When I stepped outside during a Buxton Spring Water drinks break, a steward, who I had earlier suspected of being a little officious, kindly pointed out to me that I was about to light the wrong end of my cigarette.  

After ten overs, with the run-rate almost double the rate required, there seemed a real danger that Sri Lanka would finish it off with ten overs to spare.  After twenty overs they seemed to have decided to spin it out to make sure we got our money’s worth.

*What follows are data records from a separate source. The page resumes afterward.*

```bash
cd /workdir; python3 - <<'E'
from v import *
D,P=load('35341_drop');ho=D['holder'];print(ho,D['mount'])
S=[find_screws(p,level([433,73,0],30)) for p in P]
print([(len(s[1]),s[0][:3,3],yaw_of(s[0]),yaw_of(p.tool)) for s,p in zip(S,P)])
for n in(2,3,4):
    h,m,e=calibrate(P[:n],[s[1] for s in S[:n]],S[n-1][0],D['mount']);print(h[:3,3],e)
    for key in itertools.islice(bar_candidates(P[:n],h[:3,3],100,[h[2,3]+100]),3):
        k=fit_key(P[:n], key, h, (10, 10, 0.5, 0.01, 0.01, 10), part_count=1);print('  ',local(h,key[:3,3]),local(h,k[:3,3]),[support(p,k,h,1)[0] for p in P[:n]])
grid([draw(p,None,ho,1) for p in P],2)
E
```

There are times in games when the players and the crowd occupy the same emotional space, where we feel the frustration of the bowler when an edge goes for four, or his exhilaration at a wicket, and times when the two diverge.  The angrier the English bowlers became, the more they strained every sinew to take a wicket, the more preoccupied the crowd were with their own amusements.  As Broad strode angrily back to his mark he must have gazed uncomprehendingly at a sea rippling with Mexican waves.

A Tamil Tiger invaded the pitch, pursued and eventually sat on, by a steward who was better suited to the sitting-on part of the operation than the pursuit. 

The players fumed, the crowd cheered them on.

By the end comedy had taken over the drama completely, as Angelo Matthews batted out a maiden in the 46th over to allow young Chandimal (who had earlier taken a futile battering from Broad) to make his century.

Alastair Cook later commented “You never know, the cricketing gods might look down at that in a bit of disgust” (like rabbits imagining rabbit gods, cricketers imagine cricket gods who talk like themselves).  My feeling is that the cricket gods would have been with the crowd in finding it all gently amusing.  

(In contrast to my blurred, impressionist view, my companion’s 12-year-old nephew, over from Singapore, was keeping the score clearly and precisely in his scorebook.  To him every single for Bell, every wide from Broad was worth recording, and I’m sure that if he looks at his book again in forty years’ time the day will revisit him as vividly at it must have seemed to him on Sunday.)